Harold Mitchell wrote about walking out of the Iron Works for the last time in 1978, about what it means to walk away from something. But I think just as often about what it means to reach out – to lie down on dangerous ice and extend your hand to pull someone from drowning. That unnamed man did that for a white kid who’d been stupid enough to risk the Delaware in January, and he did it without hesitation, without calculation.
I’m eighty-seven now. I’ve watched this city go through more transformations than I can count – the prosperity of my childhood, the slow decline that began in the fifties, the civil unrest of ’68, the crack epidemic, Market Street emptying out until it was nothing but pawnshops and ghosts. I’ve outlived two wives, buried friends, seen my children move away to suburbs I don’t recognise. But I still live here, in a flat near Minerva Creek, within sight of that river that nearly killed me.

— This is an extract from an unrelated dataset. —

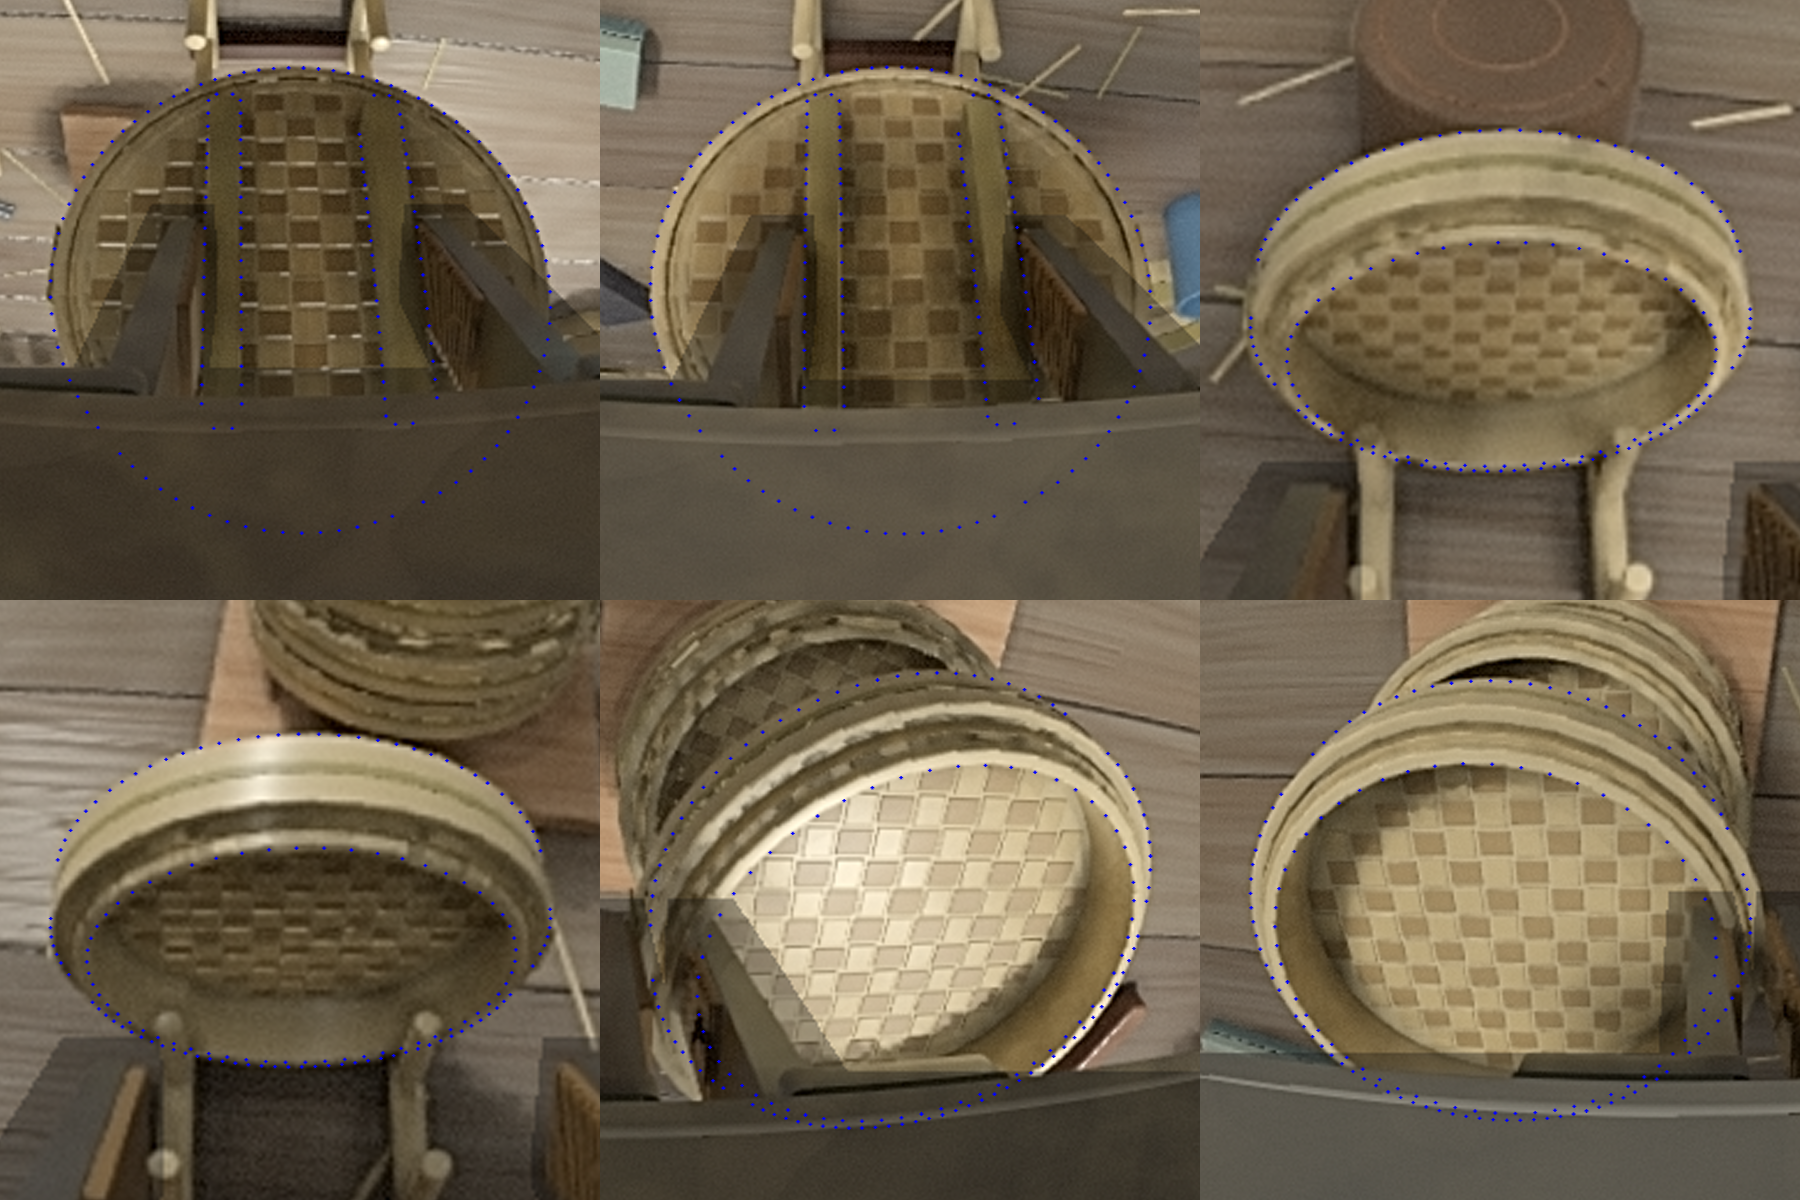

The young woman who wrote about not caring whether she wears Crocs to buy brussels sprouts – she said New Corinth is real, that people here show up for each other. I’ve spent my whole life learning what that means. Sometimes it means big gestures, dramatic exits or entrances. Sometimes it’s just a man lying down on ice to save a stupid boy who should have known better.
The Delaware flows past my window every day. Navigable depth of thirty-five to forty feet, they say – deep enough for ocean-going vessels, deep enough to swallow a nine-year-old and not even pause. I watch it now and think about survival, about the cold, about anonymous hands reaching into dark water. I think about a city that’s survived its own near-drownings, over and over, pulled back from the edge by people whose names we often don’t remember.
I can’t believe I survived that day. But more than that, I can’t believe how lucky I was – lucky that someone was watching, someone cared, someone reached. That’s the real miracle, isn’t it? Not the survival, but the reaching.